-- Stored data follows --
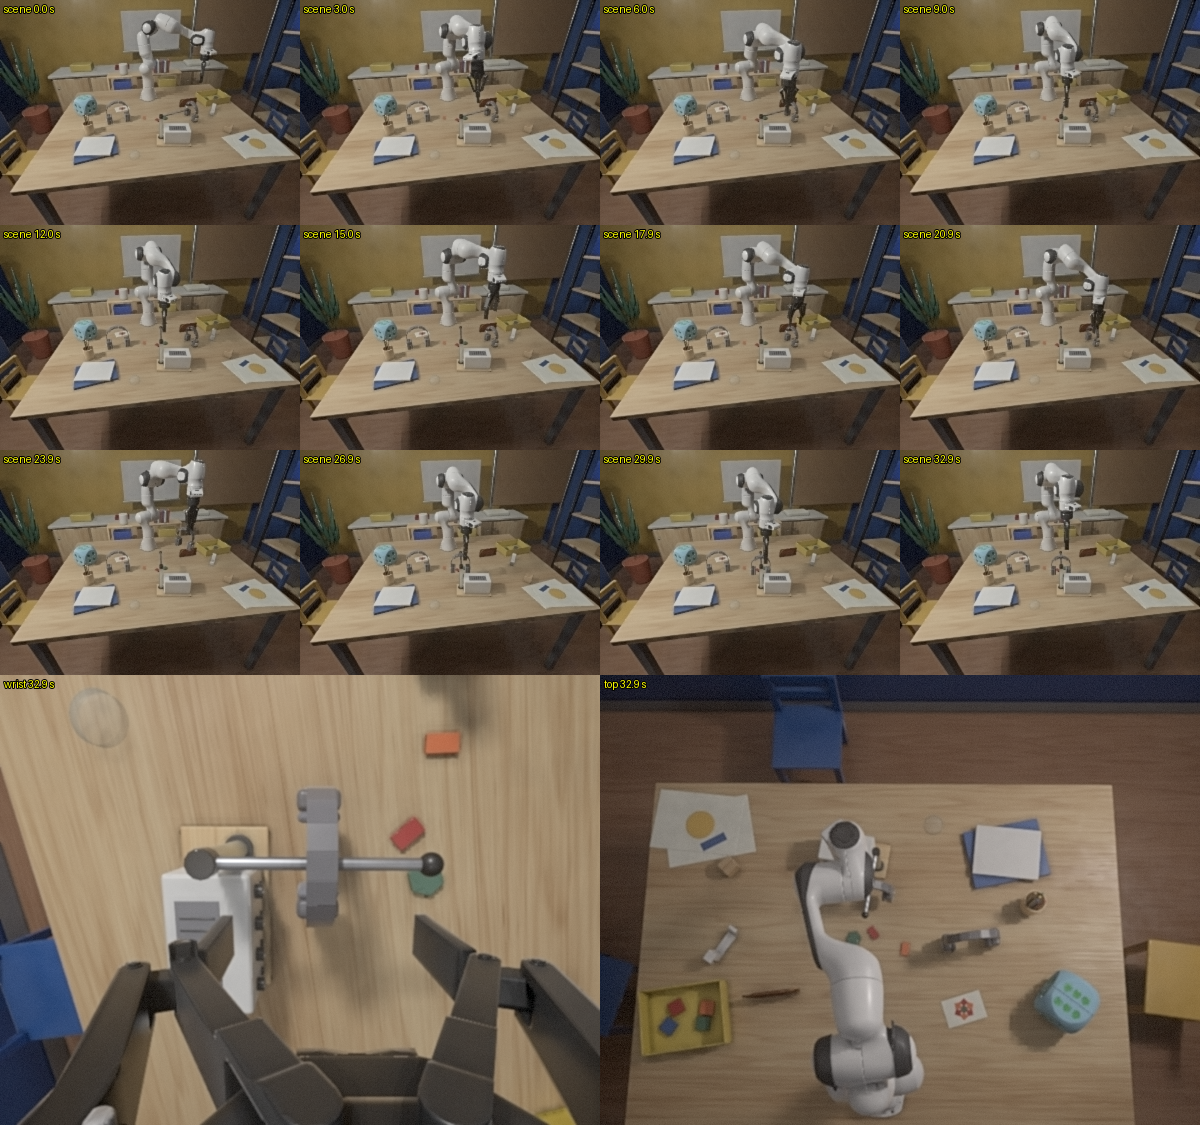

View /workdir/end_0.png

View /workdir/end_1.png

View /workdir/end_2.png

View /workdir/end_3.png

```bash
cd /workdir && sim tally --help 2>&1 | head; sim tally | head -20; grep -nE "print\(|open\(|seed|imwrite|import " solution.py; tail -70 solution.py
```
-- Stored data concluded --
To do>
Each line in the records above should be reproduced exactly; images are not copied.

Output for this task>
View /workdir/end_0.png

View /workdir/end_1.png

View /workdir/end_2.png

View /workdir/end_3.png

```bash
cd /workdir && sim tally --help 2>&1 | head; sim tally | head -20; grep -nE "print\(|open\(|seed|imwrite|import " solution.py; tail -70 solution.py
```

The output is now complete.